The Great Red Dragon and the Woman Clothed with the Sun by William Blake |
The Planned Parenthood stuff has been eating at me, too.
I think in the case of the elected officials and billionaires who back them, we've got a case of human sacrifice to evil gods in exchange for power. I also think of Orwell, as usual: "If you want a picture of the future, imagine a boot stamping on a human face, forever."
As far as supporters go, I think we have two camps: one that sees abortion as a necessary evil and the health care services Planned Parenthood provides as an indispensable good (all of which can be swallowed by deconstructing or rationalizing what the preborn are or by looking the other way), and the Nietzscheans, who basically rank weak, dependent life as inferior to stronger, independent life, and an ideal as mattering more than a person.
In this case, we have the left's version of the right's frequent justification of war: if you want to make an omelet, you have to break a few eggs. In terms of the movement to defund Planned Parenthood, I think their biggest mistake was bring Cecil the Lion into the discussion. They increased the polarization of people who might have been on the verge of converting. I think the videos were eye-opening; it's this stupid memifying effect of Facebook where people rejoice in their rightness and triumph over their enemies' wrongness that really ticks me off.
It's something I'd like to tie to the Sea Devil.
One of the things I love about Catholicism is that we're all sinners, we all have to enter the Church on our knees, and we are all elevated by God the Father's gift and sacrifice of His Son. We've got so many parents who want children and so many kids who are destroyed. I think the right tends to be unjust in not offering up enough support to single mothers, prenatal care, food and medical support, and adoption aid, and the left tends to be unjust in the same freaking way, except they pretend to be sympathetic by saying, "It's okay: we can make the pregnancy go away and offer all sorts of ways of pretending a child isn't a child."

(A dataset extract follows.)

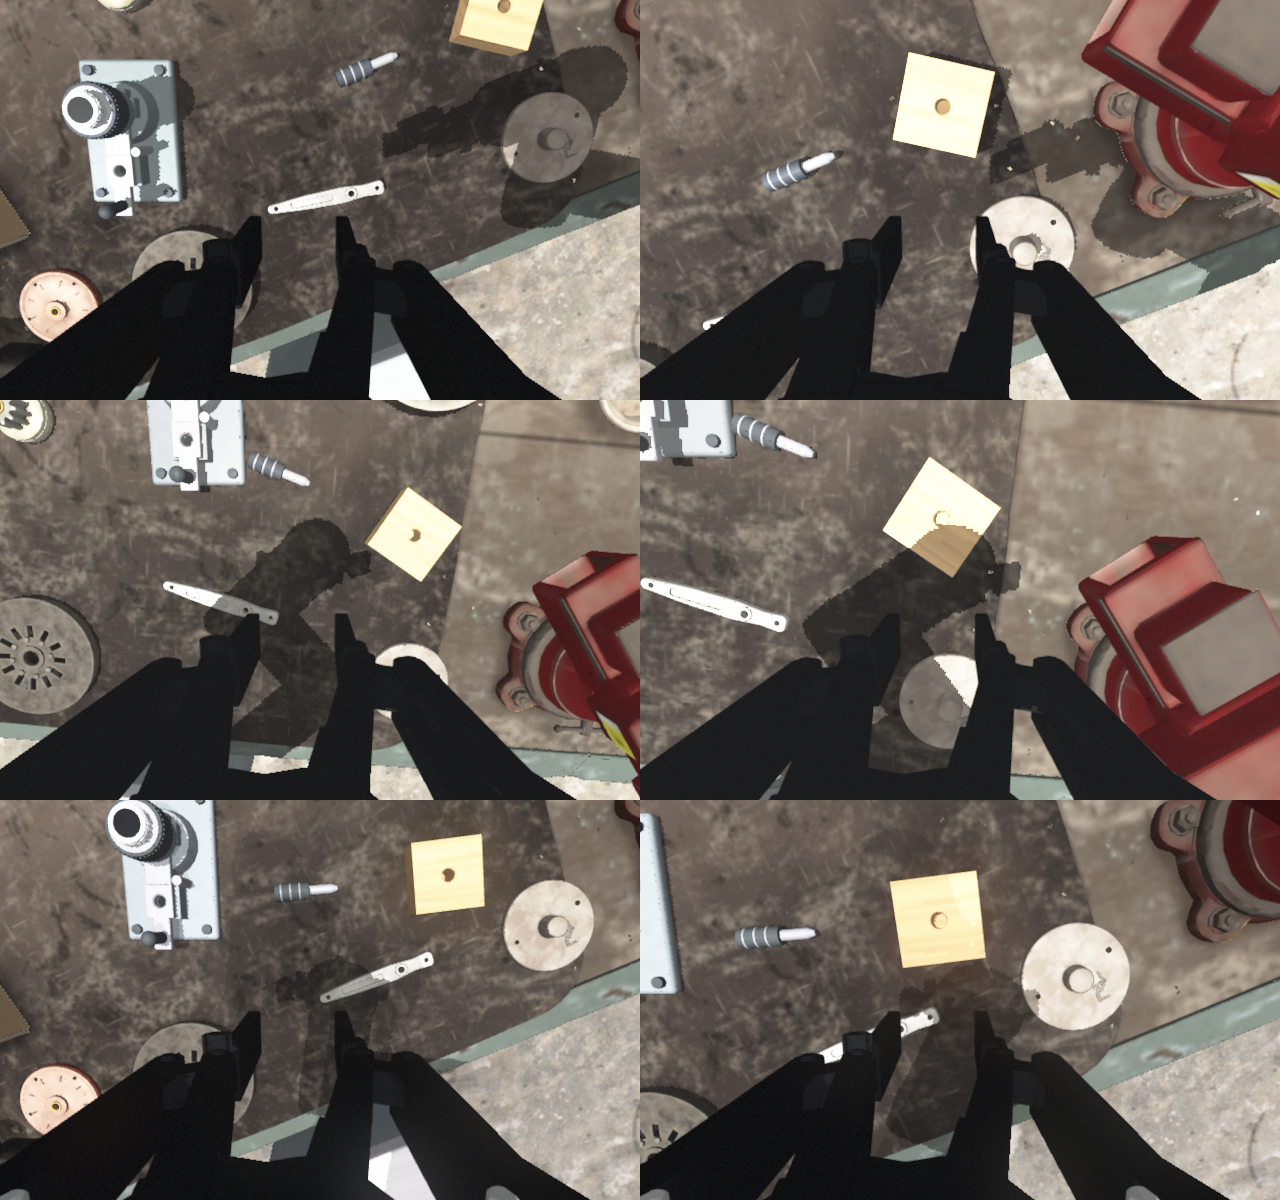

So the right dumps you after you have the kid, and the left dumps the kid and then you after dumping the kid. The left is the more devious: if you look straight at what they are doing, you see the support they are willing to offer women is the extermination of their children.
In my world of paranoia about the ultra powerful, though, I have two thoughts about the right. One is that they need to consistently look like they are fighting abortion and deliberately keep on losing the fight so that they hold onto the Catholic vote indefinitely. The other is the fact that the ultra powerful are currently working on living indefinitely, which means they had to create a gigantic middle class to grow the sort of wealth necessary to fund all the technological advantages they hope to exploit.

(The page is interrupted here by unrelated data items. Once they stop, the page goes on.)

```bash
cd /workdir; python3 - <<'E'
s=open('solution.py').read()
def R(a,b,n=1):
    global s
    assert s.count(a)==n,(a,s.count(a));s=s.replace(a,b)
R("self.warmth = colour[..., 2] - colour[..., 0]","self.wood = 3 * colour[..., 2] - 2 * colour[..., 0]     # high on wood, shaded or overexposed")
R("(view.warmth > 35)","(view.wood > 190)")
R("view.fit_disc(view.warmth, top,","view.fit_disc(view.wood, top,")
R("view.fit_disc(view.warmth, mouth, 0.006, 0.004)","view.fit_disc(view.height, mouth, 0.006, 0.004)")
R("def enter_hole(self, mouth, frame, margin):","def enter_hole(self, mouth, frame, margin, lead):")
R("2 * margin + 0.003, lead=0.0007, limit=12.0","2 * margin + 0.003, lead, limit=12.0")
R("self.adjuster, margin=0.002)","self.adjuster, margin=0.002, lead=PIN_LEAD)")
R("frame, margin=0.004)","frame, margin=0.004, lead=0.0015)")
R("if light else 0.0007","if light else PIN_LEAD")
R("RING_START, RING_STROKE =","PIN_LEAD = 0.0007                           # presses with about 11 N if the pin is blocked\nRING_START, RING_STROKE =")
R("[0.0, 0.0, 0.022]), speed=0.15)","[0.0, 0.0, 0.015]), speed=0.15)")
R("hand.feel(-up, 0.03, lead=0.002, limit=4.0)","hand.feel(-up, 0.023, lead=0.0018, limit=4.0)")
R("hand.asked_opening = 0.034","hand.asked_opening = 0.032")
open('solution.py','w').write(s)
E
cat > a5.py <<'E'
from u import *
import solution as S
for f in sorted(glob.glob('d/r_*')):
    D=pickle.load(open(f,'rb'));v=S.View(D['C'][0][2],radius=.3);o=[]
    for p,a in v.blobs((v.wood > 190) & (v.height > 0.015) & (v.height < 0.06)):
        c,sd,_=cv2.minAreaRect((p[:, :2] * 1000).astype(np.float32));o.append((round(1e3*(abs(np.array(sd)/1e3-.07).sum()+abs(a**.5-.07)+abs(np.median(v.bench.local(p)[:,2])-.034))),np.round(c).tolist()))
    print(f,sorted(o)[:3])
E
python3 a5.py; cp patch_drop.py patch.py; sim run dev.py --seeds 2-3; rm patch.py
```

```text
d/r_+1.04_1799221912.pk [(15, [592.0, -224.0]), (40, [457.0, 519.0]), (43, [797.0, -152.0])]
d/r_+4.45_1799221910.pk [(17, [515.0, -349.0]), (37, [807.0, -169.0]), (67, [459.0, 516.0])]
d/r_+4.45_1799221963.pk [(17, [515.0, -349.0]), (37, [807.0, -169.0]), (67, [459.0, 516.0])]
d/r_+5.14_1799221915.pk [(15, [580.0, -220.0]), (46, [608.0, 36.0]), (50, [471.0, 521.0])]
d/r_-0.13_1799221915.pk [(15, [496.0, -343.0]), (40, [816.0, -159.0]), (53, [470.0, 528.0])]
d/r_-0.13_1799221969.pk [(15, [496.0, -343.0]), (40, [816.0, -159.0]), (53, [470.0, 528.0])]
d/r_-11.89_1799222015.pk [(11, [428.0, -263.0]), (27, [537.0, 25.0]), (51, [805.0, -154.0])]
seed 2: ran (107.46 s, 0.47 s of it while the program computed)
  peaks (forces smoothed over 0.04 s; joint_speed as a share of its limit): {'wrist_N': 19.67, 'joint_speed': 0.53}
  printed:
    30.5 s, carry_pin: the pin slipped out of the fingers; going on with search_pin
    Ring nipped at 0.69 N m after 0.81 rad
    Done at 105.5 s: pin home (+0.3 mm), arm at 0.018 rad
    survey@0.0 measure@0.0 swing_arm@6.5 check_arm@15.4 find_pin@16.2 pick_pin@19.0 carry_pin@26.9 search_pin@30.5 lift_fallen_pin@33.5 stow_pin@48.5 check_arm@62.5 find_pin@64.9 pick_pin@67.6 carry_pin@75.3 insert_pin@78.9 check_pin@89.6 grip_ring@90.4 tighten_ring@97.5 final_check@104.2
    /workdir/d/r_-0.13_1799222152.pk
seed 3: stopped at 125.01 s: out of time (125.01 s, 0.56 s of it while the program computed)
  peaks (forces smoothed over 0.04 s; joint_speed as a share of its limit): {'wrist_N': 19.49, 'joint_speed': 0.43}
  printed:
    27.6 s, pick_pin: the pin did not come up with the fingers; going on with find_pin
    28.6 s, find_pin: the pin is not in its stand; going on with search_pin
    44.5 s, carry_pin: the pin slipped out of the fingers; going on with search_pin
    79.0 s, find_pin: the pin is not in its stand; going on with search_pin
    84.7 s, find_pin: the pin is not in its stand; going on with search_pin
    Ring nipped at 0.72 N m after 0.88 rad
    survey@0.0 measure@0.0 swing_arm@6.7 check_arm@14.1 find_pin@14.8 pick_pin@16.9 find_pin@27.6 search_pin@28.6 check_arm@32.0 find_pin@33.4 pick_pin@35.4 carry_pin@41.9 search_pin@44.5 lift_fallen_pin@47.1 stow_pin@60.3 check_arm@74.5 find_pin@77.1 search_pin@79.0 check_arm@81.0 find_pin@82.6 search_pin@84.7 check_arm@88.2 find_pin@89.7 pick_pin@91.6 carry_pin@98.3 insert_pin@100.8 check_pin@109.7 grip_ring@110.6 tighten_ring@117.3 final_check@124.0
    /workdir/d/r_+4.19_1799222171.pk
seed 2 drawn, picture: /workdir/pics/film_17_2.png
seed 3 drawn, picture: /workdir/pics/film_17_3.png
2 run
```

And now that America has produced that sort of wealth, they can begin shrinking the middle class again, mainly through college debt. Meanwhile, they have helped rebrand the Nazi-style research necessary to live indefinitely as women's health, nanotech as cancer research, interfaces between human and artificial intelligence as progress, etc. In education, we've had to deemphasize the humanities so nobody has too much attachment to the human experience as we've known it.
The less art, music, and poetry in the world, the less people will value what it means to be human or feel nostalgia about things that exalted the human experience (mainly, God) or that created boundaries around the human experience (mainly, death).